Questo organismo è formato dalle otto organizzazioni aderenti all’International Disability Alliance, da due rappresentanti di ogni continente e da alcune Organizzazioni Non Governative che vogliono sostenere le posizioni del Caucus: in tutto 22 membri.
Ora, per proseguire il dialogo e il confronto, è necessario che la discussione via posta elettronica coinvolga in maniera democratica tutte le organizzazioni aderenti al Caucus e che le rappresentanze dei continenti promuovano un coordinamento regionale su basi democratiche e partecipative, tenendo in considerazione tutte le posizioni.
Questo però implica anche che le organizzazioni che vogliono difendere le proprie posizioni – e pensiamo al problema dell’educazione inclusiva per i sordi e per i ciechi – debbano impegnarsi maggiormente nella discussione, sia partecipando ai lavori via e-mail, sia garantendo una folta partecipazione alla prossima sessione dell’Ad Hoc Committee.
Conclusioni
In conclusione, la discussione per una Convenzione internazionale comprensiva e integrale sulla protezione e promozione dei diritti umani e della dignità delle persone con disabilità sta facendo emergere che il movimento mondiale delle stesse, per quanto variegato e diversificato, rappresenta uno dei pochi movimenti di emancipazione su scala mondiale capace di organizzarsi e contare a livello internazionale, nazionale e regionale.
La tutela dei diritti umani delle persone con disabilità solleva princìpi e valori che parlano a tutti i popoli del mondo.
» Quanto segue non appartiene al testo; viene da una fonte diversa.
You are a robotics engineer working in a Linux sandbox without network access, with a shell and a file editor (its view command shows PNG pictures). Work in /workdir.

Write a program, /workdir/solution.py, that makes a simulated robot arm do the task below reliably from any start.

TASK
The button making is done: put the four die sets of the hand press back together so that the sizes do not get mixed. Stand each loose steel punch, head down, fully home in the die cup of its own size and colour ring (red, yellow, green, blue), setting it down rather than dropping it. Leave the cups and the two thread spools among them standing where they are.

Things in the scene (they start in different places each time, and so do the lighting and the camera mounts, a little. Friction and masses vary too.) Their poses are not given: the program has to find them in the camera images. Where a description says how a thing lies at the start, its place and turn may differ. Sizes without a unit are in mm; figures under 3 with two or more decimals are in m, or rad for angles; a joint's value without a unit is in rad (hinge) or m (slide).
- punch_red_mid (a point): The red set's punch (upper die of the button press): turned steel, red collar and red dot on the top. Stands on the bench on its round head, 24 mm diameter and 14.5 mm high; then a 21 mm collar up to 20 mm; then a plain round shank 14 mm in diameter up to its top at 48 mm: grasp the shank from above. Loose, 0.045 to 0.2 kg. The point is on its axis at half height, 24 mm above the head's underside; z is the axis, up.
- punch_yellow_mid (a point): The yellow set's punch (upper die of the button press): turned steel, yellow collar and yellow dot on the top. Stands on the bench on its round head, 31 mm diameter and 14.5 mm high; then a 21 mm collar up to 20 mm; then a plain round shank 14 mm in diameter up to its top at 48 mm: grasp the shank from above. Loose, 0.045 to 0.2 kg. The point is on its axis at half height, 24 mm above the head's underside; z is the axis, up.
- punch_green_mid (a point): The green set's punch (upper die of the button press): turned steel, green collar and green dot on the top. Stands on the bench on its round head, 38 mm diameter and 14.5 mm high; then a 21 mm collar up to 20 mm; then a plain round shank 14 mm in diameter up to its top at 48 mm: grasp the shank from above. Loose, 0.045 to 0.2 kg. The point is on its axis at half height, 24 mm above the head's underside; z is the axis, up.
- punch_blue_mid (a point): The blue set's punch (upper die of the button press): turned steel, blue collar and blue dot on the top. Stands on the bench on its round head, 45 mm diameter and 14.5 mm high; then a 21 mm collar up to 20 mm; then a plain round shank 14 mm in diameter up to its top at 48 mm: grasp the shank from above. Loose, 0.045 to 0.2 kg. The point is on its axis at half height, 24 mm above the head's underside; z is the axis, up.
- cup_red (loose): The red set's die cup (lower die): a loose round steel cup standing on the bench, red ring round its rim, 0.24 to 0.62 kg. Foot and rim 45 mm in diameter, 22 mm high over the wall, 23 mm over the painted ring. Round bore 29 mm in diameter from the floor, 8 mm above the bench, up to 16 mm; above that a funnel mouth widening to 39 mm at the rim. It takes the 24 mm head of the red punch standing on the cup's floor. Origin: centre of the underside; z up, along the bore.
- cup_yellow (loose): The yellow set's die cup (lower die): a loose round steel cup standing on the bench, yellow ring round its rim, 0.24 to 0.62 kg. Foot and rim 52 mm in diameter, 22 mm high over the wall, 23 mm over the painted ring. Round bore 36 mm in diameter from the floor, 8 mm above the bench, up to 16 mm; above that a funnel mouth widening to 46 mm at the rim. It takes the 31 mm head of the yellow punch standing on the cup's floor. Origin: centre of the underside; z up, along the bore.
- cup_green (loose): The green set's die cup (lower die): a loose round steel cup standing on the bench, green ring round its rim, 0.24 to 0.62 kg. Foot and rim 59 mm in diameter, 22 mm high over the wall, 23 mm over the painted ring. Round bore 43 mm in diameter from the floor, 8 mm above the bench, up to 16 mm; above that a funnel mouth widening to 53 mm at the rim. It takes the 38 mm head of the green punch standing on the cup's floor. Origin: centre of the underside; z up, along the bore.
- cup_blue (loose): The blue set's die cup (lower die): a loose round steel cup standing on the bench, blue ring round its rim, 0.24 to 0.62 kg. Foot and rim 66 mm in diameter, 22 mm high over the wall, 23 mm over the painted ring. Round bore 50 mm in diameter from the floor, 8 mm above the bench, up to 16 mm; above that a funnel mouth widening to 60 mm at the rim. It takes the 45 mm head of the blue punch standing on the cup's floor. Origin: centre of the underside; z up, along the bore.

Rivendicare i princìpi della non discriminazione e della parificazione delle opportunità, individuare gli obiettivi di mainstreaming delle politiche, dell’universal design, del superamento di qualsiasi politica di segregazione e di istituzionalizzazione. Costruire e sviluppare linguaggi e culture capaci di dare vita a società inclusive, che offrano a tutte le diversità umane la possibilità di essere tutelate e valorizzate e in grado di contribuire ad uno sviluppo basato sulla pace e la giustizia sociale, sono valori che parlano a tutti i popoli del mondo.
Le potenzialità della globalizzazione – finora limitata ad interessi economici e di mercato che hanno dimenticato i diritti umani – risultano evidenti se emerge con forza la necessità di una politica mondiale non decisa solo dai governi (e spesso da pochi governi) e non determinata solo dagli interessi delle multinazionali e dei potentati economici, ma costruita con la diretta partecipazione delle persone, delle Organizzazioni Non Governative, della società civile.
L’ONU dei popoli è l’ONU che le persone con disabilità stanno dimostrando essere possibile proprio con la scrittura della Convenzione che tutela i loro diritti umani.
Questo è il contributo che le organizzazioni di persone con disabilità e dei loro familiari possono offrire alla costruzione di un mondo più giusto e più umano.